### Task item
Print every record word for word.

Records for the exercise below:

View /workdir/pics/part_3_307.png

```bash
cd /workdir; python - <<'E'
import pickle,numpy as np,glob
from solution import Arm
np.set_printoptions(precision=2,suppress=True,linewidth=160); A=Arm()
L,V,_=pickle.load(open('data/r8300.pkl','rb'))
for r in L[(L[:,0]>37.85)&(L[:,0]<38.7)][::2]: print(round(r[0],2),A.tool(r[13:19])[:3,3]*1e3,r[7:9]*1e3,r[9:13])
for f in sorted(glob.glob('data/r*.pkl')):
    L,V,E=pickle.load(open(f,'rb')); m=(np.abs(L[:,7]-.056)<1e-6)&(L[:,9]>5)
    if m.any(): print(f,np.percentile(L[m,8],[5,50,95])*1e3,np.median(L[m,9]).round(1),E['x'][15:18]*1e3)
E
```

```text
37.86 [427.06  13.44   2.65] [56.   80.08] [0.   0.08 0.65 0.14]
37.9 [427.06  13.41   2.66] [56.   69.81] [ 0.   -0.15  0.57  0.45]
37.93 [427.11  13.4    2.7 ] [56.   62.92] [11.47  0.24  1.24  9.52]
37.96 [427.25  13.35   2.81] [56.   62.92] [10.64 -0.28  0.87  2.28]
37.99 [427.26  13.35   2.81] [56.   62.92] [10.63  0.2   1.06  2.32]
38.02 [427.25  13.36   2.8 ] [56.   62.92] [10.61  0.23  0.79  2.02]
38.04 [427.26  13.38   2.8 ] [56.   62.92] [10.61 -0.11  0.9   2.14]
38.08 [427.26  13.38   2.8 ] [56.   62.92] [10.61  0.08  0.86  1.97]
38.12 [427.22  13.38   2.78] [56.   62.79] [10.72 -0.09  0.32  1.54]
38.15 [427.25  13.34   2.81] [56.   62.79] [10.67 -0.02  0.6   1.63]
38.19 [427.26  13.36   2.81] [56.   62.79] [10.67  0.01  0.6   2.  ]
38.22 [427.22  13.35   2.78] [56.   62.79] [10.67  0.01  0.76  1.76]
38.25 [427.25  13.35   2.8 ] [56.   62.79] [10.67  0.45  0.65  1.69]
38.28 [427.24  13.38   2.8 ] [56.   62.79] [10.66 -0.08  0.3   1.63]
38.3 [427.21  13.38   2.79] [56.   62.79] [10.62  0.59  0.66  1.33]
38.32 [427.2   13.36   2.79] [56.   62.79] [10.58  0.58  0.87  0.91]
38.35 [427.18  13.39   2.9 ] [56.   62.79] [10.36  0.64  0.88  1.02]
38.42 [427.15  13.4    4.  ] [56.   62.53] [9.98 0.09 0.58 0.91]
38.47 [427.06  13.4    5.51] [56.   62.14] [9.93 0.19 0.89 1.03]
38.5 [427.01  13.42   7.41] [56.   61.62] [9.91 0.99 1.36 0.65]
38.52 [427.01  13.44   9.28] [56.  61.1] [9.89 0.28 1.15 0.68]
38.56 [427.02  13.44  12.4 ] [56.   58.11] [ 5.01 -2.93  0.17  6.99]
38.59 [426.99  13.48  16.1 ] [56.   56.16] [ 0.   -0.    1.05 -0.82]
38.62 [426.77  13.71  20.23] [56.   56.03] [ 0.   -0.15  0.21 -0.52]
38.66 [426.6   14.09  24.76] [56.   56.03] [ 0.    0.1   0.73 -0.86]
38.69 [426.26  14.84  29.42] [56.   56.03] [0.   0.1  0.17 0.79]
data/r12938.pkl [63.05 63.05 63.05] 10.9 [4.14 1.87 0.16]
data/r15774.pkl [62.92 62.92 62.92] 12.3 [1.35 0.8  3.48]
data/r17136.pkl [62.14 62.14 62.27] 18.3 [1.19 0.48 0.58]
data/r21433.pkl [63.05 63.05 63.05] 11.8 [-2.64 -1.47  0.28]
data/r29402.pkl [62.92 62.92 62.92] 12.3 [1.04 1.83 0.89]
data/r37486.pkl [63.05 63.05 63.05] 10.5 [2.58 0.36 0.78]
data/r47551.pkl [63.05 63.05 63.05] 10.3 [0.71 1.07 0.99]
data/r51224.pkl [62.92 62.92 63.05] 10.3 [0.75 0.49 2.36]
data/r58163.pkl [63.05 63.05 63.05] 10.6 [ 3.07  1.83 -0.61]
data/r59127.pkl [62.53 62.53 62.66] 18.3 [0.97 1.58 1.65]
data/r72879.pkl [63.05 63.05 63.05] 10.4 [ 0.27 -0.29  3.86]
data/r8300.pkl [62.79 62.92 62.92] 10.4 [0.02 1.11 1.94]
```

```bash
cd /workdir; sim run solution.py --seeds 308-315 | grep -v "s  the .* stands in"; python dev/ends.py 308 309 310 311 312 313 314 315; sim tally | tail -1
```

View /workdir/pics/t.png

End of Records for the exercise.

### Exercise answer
View /workdir/pics/part_3_307.png

```bash
cd /workdir; python - <<'E'
import pickle,numpy as np,glob
from solution import Arm
np.set_printoptions(precision=2,suppress=True,linewidth=160); A=Arm()
L,V,_=pickle.load(open('data/r8300.pkl','rb'))
for r in L[(L[:,0]>37.85)&(L[:,0]<38.7)][::2]: print(round(r[0],2),A.tool(r[13:19])[:3,3]*1e3,r[7:9]*1e3,r[9:13])
for f in sorted(glob.glob('data/r*.pkl')):
    L,V,E=pickle.load(open(f,'rb')); m=(np.abs(L[:,7]-.056)<1e-6)&(L[:,9]>5)
    if m.any(): print(f,np.percentile(L[m,8],[5,50,95])*1e3,np.median(L[m,9]).round(1),E['x'][15:18]*1e3)
E
```

```text
37.86 [427.06  13.44   2.65] [56.   80.08] [0.   0.08 0.65 0.14]
37.9 [427.06  13.41   2.66] [56.   69.81] [ 0.   -0.15  0.57  0.45]
37.93 [427.11  13.4    2.7 ] [56.   62.92] [11.47  0.24  1.24  9.52]
37.96 [427.25  13.35   2.81] [56.   62.92] [10.64 -0.28  0.87  2.28]
37.99 [427.26  13.35   2.81] [56.   62.92] [10.63  0.2   1.06  2.32]
38.02 [427.25  13.36   2.8 ] [56.   62.92] [10.61  0.23  0.79  2.02]
38.04 [427.26  13.38   2.8 ] [56.   62.92] [10.61 -0.11  0.9   2.14]
38.08 [427.26  13.38   2.8 ] [56.   62.92] [10.61  0.08  0.86  1.97]
38.12 [427.22  13.38   2.78] [56.   62.79] [10.72 -0.09  0.32  1.54]
38.15 [427.25  13.34   2.81] [56.   62.79] [10.67 -0.02  0.6   1.63]
38.19 [427.26  13.36   2.81] [56.   62.79] [10.67  0.01  0.6   2.  ]
38.22 [427.22  13.35   2.78] [56.   62.79] [10.67  0.01  0.76  1.76]
38.25 [427.25  13.35   2.8 ] [56.   62.79] [10.67  0.45  0.65  1.69]
38.28 [427.24  13.38   2.8 ] [56.   62.79] [10.66 -0.08  0.3   1.63]
38.3 [427.21  13.38   2.79] [56.   62.79] [10.62  0.59  0.66  1.33]
38.32 [427.2   13.36   2.79] [56.   62.79] [10.58  0.58  0.87  0.91]
38.35 [427.18  13.39   2.9 ] [56.   62.79] [10.36  0.64  0.88  1.02]
38.42 [427.15  13.4    4.  ] [56.   62.53] [9.98 0.09 0.58 0.91]
38.47 [427.06  13.4    5.51] [56.   62.14] [9.93 0.19 0.89 1.03]
38.5 [427.01  13.42   7.41] [56.   61.62] [9.91 0.99 1.36 0.65]
38.52 [427.01  13.44   9.28] [56.  61.1] [9.89 0.28 1.15 0.68]
38.56 [427.02  13.44  12.4 ] [56.   58.11] [ 5.01 -2.93  0.17  6.99]
38.59 [426.99  13.48  16.1 ] [56.   56.16] [ 0.   -0.    1.05 -0.82]
38.62 [426.77  13.71  20.23] [56.   56.03] [ 0.   -0.15  0.21 -0.52]
38.66 [426.6   14.09  24.76] [56.   56.03] [ 0.    0.1   0.73 -0.86]
38.69 [426.26  14.84  29.42] [56.   56.03] [0.   0.1  0.17 0.79]
data/r12938.pkl [63.05 63.05 63.05] 10.9 [4.14 1.87 0.16]
data/r15774.pkl [62.92 62.92 62.92] 12.3 [1.35 0.8  3.48]
data/r17136.pkl [62.14 62.14 62.27] 18.3 [1.19 0.48 0.58]
data/r21433.pkl [63.05 63.05 63.05] 11.8 [-2.64 -1.47  0.28]
data/r29402.pkl [62.92 62.92 62.92] 12.3 [1.04 1.83 0.89]
data/r37486.pkl [63.05 63.05 63.05] 10.5 [2.58 0.36 0.78]
data/r47551.pkl [63.05 63.05 63.05] 10.3 [0.71 1.07 0.99]
data/r51224.pkl [62.92 62.92 63.05] 10.3 [0.75 0.49 2.36]
data/r58163.pkl [63.05 63.05 63.05] 10.6 [ 3.07  1.83 -0.61]
data/r59127.pkl [62.53 62.53 62.66] 18.3 [0.97 1.58 1.65]
data/r72879.pkl [63.05 63.05 63.05] 10.4 [ 0.27 -0.29  3.86]
data/r8300.pkl [62.79 62.92 62.92] 10.4 [0.02 1.11 1.94]
```

```bash
cd /workdir; sim run solution.py --seeds 308-315 | grep -v "s  the .* stands in"; python dev/ends.py 308 309 310 311 312 313 314 315; sim tally | tail -1
```

View /workdir/pics/t.png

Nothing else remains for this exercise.